ANSI X3J18 Rexx Standardizing Committee, Nov. 1998 Notes


The minutes of the November meeting of the J18 committee standardizing Rexx will be made public when they are approved.  Meanwhile, here is an informal account.

The people at this Dallas meeting were Mike Cowlishaw (keeping us to the true spirit of Rexx), Chip Davis (our RexxLA leader), Kurt Maerker (from IBM's major Rexx product development in Germany), myself as non-voting chairman, and Pam Taylor (who heads the SHARE activity for REXX).  Given that the costs and difficulty of meeting keep the numbers down (for example the originator of Object Rexx, Simon Nash, was unable to attend), I would claim that these are the best people you could have to bring knowledge, influence, and experience to the job.

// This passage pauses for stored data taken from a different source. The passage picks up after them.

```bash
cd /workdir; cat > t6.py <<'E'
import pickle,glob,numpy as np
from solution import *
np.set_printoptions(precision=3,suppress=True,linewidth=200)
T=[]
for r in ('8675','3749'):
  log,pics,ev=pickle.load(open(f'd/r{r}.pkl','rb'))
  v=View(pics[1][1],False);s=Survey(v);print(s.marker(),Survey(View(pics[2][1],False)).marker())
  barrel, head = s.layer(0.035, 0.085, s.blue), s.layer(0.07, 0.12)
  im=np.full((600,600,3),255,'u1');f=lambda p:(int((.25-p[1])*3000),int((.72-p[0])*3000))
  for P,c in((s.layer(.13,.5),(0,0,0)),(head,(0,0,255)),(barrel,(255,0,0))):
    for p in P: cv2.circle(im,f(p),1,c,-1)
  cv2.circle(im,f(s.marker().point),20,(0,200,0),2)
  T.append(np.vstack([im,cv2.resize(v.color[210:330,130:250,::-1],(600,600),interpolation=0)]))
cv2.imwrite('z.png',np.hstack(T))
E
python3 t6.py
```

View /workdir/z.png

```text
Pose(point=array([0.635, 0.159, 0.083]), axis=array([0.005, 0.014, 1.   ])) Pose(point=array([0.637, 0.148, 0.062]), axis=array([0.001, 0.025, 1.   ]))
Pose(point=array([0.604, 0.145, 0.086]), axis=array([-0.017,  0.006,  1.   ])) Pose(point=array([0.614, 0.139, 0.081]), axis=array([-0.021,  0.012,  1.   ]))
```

When the first standard was completed we thought the job was to draft a second standard along the lines of Object REXX.  The later emergence of NetRexx has given us two flourishing lines - the Object REXX users who want to exploit the system features of particular systems and the NetRexx users who want to exploit Java.  The committee has addressed, and largely solved, the technical issues in drafting a standard to cover both of these, but that is not sufficient.

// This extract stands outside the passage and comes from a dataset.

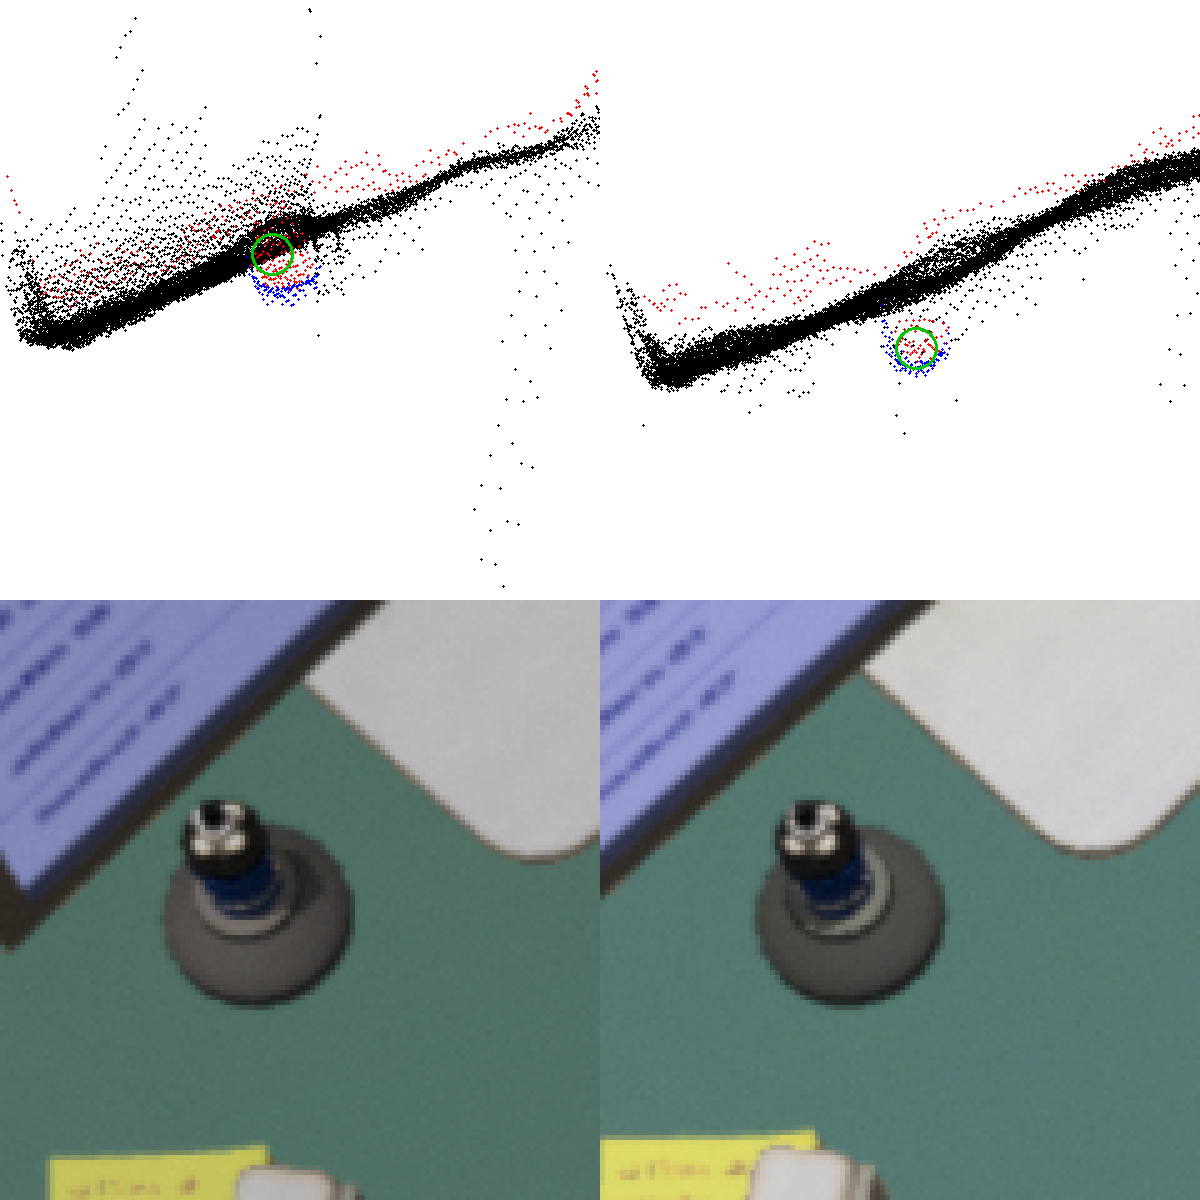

It is not really a tenable position that there are vendors eager to implement a second standard encompassing the latest Rexx family.  The situation may change again, as it was changed by NetRexx, but for the moment the committee is recommending that its work drafting a second standard should stop.

This leaves the committee with a role in maintaining the first standard and another set of roles that arise because just because the meeting is a good opportunity to exercise them.  (Only the maintenance of the first standard will be under the control of the body, known as NCITS, which ANSI authorizes for the development of programming language standards.)

Some of the other roles are:

  1. Advice to implementors about language for Rexx extensions (eg. the meaning of the extra arguments recently allowed on the DATE builtin function).  This is now an activity in its own right, irrespective of "designing the next Rexx standard".  In recent years, with the concentration on standardizing what exists, the committee has not kept lists of "desirable extensions".  This may change.
  2. Writing formal definitions.  Although no longer needed as part of a new standard it is valuable to have such definitions of NetRexx and Object Rexx.
  3. Advising on the general trends of where Rexx programmers are operating and of their needs.  Also about Rexx technologies and their best use, for example using Rexx in conjunction with a "scripting host".  (A general merge of SHARE, RexxLA, producers and experts views)
  4. Dissemination.  With less to do in constructing a new standards draft we may find the committee more willing to spread information via, for example, the web.
  5. There is a potential for a "Rexx Compatibility Kit" analogous to the "Java Compatibility Kit" for testing products.  You may be surprised that this is not a standards activity, but in fact NCITS does not involve itself in testing conformance - it relies on producers who make claims doing their own testing.

At this particular Dallas meeting the main technical points of interest were:

The IBM proposal for a BigDecimal class for arithmetic is on track to eventually become part of Java.  This proposal is essentially the ANSI Rexx arithmetic.  (BigDecimal supports varieties of rounding, does not support FUZZ.)  This closeness of ANSI Rexx with Java highlights the differences between them and the arithmetic in some products.  (I expect there will be a detailed account of these differences in another report to this site.)

Discussion of the semantics of the keyword REQUIRED in Object Rexx led to the separation of two concepts:

  1. The ability to specify that a REQUIRED file should not be loaded if it has already been fetched to memory.  (This is functionally significant because the code at the start of the file is executed each time it is loaded.)
  2. The ability to group distinct files into a "package" and share names across just that package.

It was decided that the PACKAGE keyword was best reserved for a possible extension covering the second concept.  The LOADONCE option could be provided as a word on the existing OPTIONS statement; the OPTIONS statement would have to appear at the beginning of the file.  The keyword NORELOAD is a better choice than LOADONCE since it allows for the opposite, RELOAD, more obviously.

The next meeting will be April 30 in Jacksonville, i.e. just before the next Symposium.